Just across the border in southern Vermont is the regions newest museum, The Museum of Black WWII History. Located in an old schoolhouse in Pownal, Vermont, this museum is a true labor of love. It was opened to the public one year ago by Bruce Bird in the former Oak Hill Schoolhouse. Mr. Bird was able to purchase the building for one dollar with the assistance of Vermont Representative Bill Botzow, with the provision that it be used as a museum. After fixing the roof and other improvements, he estimates that he’s spent around $40,000 to date on the building.

Prior to retiring, Mr Bird spent two years as curator of the Vermont Militia Museum in Colchester, exhibits curator at the Vermont Veterans Home in Bennington. His museum career began with an internship at the Navy Museum in Washington, DC.
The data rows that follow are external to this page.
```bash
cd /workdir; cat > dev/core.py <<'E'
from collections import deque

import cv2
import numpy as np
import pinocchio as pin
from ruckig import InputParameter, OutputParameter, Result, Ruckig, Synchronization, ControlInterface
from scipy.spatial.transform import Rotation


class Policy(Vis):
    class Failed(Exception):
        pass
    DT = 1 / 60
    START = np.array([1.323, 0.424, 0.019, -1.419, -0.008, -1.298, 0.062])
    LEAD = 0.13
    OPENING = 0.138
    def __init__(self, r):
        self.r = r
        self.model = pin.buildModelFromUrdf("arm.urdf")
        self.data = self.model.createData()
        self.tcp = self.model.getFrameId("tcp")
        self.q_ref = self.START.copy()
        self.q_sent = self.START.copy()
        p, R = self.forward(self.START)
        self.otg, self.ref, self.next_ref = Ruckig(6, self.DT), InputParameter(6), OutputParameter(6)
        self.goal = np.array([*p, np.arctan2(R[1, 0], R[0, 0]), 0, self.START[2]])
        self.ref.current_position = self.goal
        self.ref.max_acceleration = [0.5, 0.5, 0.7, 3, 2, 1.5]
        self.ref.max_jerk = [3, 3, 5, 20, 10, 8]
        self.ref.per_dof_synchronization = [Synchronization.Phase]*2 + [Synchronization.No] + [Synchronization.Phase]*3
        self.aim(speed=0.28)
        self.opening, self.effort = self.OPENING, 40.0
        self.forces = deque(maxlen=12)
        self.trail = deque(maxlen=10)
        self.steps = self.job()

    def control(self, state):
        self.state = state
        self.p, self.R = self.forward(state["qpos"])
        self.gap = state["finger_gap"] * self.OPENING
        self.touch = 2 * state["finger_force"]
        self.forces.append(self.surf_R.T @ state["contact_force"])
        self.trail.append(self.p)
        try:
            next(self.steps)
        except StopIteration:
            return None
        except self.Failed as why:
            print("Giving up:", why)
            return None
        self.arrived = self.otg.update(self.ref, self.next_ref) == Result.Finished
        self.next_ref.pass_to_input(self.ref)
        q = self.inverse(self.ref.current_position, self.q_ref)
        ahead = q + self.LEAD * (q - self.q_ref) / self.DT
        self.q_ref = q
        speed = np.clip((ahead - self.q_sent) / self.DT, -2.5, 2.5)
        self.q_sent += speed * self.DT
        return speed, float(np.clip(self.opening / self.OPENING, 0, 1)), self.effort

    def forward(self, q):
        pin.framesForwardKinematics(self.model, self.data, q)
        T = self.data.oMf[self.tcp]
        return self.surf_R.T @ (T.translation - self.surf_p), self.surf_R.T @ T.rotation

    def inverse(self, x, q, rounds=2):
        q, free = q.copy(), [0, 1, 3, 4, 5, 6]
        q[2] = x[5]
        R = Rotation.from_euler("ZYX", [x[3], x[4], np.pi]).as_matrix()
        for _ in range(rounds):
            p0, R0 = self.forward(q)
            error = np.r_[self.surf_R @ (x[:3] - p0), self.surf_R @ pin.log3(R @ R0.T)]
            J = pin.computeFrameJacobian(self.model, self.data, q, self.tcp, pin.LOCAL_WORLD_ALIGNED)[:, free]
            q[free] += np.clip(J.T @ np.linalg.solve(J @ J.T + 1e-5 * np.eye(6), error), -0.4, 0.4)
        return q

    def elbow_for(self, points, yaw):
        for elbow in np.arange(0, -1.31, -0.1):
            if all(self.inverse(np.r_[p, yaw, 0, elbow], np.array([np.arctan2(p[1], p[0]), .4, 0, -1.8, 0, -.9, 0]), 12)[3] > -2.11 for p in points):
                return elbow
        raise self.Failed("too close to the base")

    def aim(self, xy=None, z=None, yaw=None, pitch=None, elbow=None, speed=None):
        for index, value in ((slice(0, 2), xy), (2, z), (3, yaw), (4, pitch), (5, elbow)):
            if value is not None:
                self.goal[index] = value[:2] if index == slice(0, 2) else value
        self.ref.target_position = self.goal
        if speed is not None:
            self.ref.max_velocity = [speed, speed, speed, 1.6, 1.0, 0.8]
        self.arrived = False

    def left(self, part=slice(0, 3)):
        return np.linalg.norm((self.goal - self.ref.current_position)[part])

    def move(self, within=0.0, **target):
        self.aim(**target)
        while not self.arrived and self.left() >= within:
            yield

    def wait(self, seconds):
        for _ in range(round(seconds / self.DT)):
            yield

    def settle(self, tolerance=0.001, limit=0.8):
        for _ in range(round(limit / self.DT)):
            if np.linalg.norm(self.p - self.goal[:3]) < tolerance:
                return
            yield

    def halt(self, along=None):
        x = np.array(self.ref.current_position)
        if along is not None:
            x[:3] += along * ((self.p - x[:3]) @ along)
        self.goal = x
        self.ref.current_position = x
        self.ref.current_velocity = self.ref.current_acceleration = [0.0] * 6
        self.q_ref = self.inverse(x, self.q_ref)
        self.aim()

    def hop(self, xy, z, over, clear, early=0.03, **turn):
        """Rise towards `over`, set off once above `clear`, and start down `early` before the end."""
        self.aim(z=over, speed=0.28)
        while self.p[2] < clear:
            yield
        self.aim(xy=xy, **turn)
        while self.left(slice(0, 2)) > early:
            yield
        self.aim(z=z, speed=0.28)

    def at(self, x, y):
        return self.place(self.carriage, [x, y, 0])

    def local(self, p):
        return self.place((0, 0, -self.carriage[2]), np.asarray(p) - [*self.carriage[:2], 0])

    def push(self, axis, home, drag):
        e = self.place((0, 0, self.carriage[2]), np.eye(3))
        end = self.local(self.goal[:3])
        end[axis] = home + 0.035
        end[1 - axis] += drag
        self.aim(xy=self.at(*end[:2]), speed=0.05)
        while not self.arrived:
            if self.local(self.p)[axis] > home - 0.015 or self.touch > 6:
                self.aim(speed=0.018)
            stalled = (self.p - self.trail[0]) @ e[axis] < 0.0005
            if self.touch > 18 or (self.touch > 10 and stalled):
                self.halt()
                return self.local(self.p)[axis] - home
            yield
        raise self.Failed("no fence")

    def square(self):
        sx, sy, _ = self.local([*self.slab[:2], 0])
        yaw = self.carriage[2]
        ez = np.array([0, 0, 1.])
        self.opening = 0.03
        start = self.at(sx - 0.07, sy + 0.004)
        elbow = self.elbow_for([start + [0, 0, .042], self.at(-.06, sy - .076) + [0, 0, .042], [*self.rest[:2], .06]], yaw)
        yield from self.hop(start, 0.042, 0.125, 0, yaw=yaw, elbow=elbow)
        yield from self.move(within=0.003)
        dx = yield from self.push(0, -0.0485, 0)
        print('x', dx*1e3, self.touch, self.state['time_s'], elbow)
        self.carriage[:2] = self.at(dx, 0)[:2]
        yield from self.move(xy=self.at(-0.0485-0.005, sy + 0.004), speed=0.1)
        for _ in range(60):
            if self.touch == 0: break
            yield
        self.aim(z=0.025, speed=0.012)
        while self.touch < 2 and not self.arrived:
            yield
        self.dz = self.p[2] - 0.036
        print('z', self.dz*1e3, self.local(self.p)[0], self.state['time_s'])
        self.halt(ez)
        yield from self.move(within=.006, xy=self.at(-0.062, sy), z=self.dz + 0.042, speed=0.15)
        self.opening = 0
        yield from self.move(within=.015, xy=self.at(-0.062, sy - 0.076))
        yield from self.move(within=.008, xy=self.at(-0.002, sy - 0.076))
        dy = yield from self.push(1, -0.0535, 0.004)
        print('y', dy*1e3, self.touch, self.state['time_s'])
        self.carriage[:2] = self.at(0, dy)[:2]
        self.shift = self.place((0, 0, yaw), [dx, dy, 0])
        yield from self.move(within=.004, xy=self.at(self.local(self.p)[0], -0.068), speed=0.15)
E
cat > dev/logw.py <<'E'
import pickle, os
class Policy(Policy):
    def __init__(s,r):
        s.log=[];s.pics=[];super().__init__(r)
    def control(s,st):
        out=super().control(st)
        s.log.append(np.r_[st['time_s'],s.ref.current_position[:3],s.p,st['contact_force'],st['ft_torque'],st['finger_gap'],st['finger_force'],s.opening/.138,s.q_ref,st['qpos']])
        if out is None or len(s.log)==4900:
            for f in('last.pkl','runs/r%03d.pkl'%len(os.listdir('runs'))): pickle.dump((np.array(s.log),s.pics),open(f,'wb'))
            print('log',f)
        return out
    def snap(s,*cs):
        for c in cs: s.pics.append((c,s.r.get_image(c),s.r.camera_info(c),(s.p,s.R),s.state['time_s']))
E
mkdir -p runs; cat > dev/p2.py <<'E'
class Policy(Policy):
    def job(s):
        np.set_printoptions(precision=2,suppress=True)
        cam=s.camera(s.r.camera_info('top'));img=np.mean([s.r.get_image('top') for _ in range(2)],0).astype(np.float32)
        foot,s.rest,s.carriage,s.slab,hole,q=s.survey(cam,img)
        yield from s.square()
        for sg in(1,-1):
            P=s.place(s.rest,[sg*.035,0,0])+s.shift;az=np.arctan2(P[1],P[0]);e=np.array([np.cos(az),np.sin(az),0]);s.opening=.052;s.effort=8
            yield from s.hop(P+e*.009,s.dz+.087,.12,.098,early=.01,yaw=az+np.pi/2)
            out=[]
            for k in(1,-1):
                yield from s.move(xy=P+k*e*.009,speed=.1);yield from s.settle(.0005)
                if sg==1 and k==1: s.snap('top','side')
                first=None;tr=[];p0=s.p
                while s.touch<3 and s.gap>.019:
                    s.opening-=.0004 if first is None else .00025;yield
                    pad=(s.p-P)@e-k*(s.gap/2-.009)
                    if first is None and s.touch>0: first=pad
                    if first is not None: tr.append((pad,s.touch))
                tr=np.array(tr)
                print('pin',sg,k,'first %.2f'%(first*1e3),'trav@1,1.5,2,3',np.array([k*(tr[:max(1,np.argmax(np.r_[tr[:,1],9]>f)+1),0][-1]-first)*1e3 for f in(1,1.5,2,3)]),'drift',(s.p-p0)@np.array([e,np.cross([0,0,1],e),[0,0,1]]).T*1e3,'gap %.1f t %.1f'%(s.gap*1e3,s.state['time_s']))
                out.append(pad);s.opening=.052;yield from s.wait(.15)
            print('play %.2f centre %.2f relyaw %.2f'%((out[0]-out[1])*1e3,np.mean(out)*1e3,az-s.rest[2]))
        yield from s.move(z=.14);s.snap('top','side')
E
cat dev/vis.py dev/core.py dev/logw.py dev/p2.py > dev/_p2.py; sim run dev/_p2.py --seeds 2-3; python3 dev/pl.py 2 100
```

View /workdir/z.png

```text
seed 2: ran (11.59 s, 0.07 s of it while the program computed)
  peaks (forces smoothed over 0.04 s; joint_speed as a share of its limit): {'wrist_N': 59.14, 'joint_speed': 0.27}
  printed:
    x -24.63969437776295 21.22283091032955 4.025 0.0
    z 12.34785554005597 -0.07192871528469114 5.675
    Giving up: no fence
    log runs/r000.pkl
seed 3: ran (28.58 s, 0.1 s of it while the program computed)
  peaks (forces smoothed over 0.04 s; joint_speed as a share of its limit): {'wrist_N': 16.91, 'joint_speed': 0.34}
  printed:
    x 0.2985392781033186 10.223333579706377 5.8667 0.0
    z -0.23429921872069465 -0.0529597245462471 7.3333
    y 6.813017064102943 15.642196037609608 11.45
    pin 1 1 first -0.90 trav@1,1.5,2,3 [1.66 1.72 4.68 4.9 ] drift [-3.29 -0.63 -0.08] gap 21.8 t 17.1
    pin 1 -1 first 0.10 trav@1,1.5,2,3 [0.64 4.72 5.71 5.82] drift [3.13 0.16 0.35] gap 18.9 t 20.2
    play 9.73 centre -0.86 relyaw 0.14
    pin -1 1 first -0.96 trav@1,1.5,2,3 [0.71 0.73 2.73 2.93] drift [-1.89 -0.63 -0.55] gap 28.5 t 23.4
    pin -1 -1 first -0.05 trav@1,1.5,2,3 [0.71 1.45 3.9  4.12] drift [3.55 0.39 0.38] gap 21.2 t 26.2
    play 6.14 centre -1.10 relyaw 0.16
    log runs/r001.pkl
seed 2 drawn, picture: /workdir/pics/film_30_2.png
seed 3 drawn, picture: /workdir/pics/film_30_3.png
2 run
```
An avid collector of military equipment for over fifty years, Bird said that until ten years ago he had no idea of the extent of the military contributions made by this countries minorities. When he realized that our country lacked a museum devoted to their contribution, he decided to start one himself.

This modest two-room museum has display cases, which include historical photographs and extensive notes, about the most illustrious all-black units, such as the Tuskegee Airmen and the 761st Tank Battalion, also known as the Black Panthers, which served with distinction during the Battle of the Bulge. Plan on spending about an hour touring the museum.

On August 4th, the Museum will host Ray Elliott, a WWII veteran and now retired chemist whose laboratory monitored worldwide radiation fallout. Mr. Elliot will be speaking about growing up as a young black man in the 1940’s and 1950’s as well as what life was like in the segregated Army. Mr. Elliot will be speaking at 2:00 pm.

The Museum of Black WWII History is located at 179 Oak Hill Road in Pownal, Vermont. It is nine miles south of Bennington, just off of Route 7. Museum hours are Thursday to Monday, 10:00 am to 5:00 pm. Adult admission is $5.00.